Figure 8.RT-11 Directory Segment
To find the starting block of a particular file, first find the directory
segment containing the entry for that file. Then, take the starting block
number in the fifth word of that directory segment and add the length
of each permanent, tentative, and empty entry in the directory before your
file. For example, in Figure 8
the permanent file RT11XM.SYS begins at
block number 518 on the volume; word 5 shows
168 and the previous entry, SWAP.SYS, is
338 blocks long.
When data is stored in contiguous blocks, I/O is more efficient. Transfers
to large buffers are handled directly by the hardware for certain disks;
seeks between blocks and program interrupts between blocks are eliminated.
File data is processed simply and efficiently since the data is not
encumbered by link words in each block. Routines to maintain the directory
are relatively small because the directory structure is simple. File
operations, such as open, delete, and close, are performed quickly with few
disk accesses, because only the directory must be accessed, and not
additional bitmaps or retrieval pointers.
One disadvantage of this method of storing data is that a volume can
become fragmented, requiring a squeeze operation to consolidate its free
space. Another is that once a file is closed, a running program cannot
easily increase its size. Only a small number of output files can be opened
simultaneously, even on a large volume, unless the limits of the file sizes
are known in advance. Finally, this scheme precludes the use of multiple
and hierarchical directories.
Figure 9
shows a simplified diagram of a random-access volume that
has a total of 2508 blocks of space available for files after bloc
through 5 and the directory are accounted for. The volume in the
figure has two permanent files and one empty area stored on it.

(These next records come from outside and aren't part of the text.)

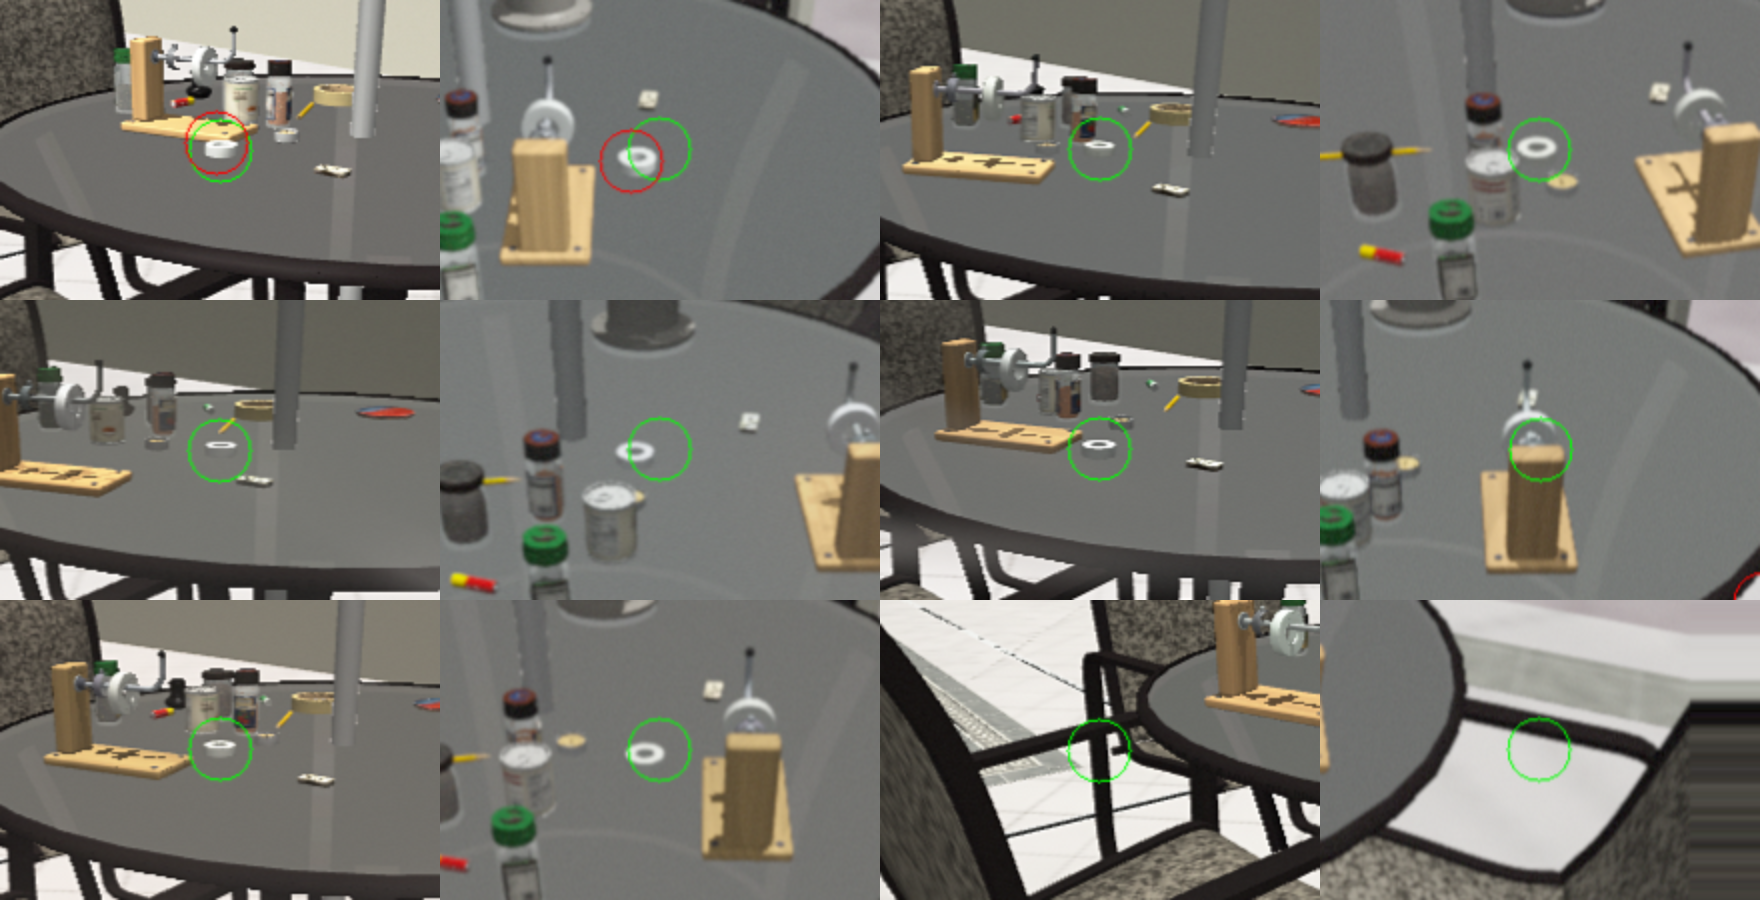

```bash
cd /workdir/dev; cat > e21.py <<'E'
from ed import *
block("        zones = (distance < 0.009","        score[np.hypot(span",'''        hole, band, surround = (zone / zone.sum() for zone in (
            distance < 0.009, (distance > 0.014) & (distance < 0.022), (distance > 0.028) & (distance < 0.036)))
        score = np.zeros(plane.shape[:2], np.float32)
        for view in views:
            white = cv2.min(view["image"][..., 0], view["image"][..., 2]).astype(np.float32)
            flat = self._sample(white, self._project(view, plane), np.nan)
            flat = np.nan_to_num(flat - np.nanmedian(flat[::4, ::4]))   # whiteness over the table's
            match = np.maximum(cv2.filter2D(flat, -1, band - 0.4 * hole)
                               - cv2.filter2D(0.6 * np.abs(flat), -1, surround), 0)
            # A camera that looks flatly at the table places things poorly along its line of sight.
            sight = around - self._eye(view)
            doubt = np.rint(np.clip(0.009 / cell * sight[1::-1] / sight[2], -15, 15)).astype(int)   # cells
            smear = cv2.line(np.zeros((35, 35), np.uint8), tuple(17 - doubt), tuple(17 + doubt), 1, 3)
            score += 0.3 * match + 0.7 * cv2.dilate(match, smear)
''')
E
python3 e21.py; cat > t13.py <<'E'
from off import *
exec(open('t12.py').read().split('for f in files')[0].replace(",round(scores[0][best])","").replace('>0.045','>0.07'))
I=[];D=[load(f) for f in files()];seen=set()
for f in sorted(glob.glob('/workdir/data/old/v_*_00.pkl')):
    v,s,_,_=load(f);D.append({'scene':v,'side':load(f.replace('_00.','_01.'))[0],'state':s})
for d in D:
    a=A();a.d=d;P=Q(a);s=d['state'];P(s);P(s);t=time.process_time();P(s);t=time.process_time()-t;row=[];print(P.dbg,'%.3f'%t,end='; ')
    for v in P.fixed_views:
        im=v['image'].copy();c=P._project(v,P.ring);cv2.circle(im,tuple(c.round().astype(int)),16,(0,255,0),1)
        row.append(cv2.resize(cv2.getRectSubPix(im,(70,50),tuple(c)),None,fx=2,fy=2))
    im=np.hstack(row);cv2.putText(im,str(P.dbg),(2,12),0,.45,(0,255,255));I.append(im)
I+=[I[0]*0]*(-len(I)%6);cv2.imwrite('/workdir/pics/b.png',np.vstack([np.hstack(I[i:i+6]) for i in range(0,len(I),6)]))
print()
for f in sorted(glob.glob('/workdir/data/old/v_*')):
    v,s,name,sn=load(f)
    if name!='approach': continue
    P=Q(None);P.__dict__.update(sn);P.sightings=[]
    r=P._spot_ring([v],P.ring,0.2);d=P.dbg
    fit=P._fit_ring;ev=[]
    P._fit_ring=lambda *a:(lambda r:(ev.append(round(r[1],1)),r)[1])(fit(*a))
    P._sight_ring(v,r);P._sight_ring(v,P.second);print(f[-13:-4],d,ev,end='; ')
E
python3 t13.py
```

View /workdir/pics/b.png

Figure 9. Random-Access Volume with Two Permanent Files
When you create a file, your program must specify a size for the file
in the .ENTER programmed request. If you know the exact number of
blocks required, you can use that number in the request. RT-11
will use a best-fit algorithm and attempt to put the file in a free
space that
exactly matches the size requested or, failing that, in the free space
that most closely matches the size requested.
If you do not know the actual size, as is
often the case, the space you specify should be large enough to
accommodate all the data possible. Two special cases for the .ENTER
programmed request let you do this easily. In the first case, a
length argument of 0 allocates for the file either one-half the largest
space available, or the second largest space, whichever is bigger; in the
second case, a length argument of -1 allocates the largest space possible
on the volume.
The monitor creates a tentative file on the volume with the length you
specified. The tentative file must always be followed by an empty area to
enable the system to recover unused space if less data is written to the
file than you originally estimated.
Figure 10 shows an example of a
tentative file whose allocated size is 1008 blocks.
Note that the total
amount of space on the volume, 2508 blocks in this case,
remains constant.
Figure 10. Random-Access Volume with One Tentative File
Suppose, for example, that while the file is being created by one program,
another program enters a new file, allocating 258 blocks for
it. The volume would appear as shown in Figure 11.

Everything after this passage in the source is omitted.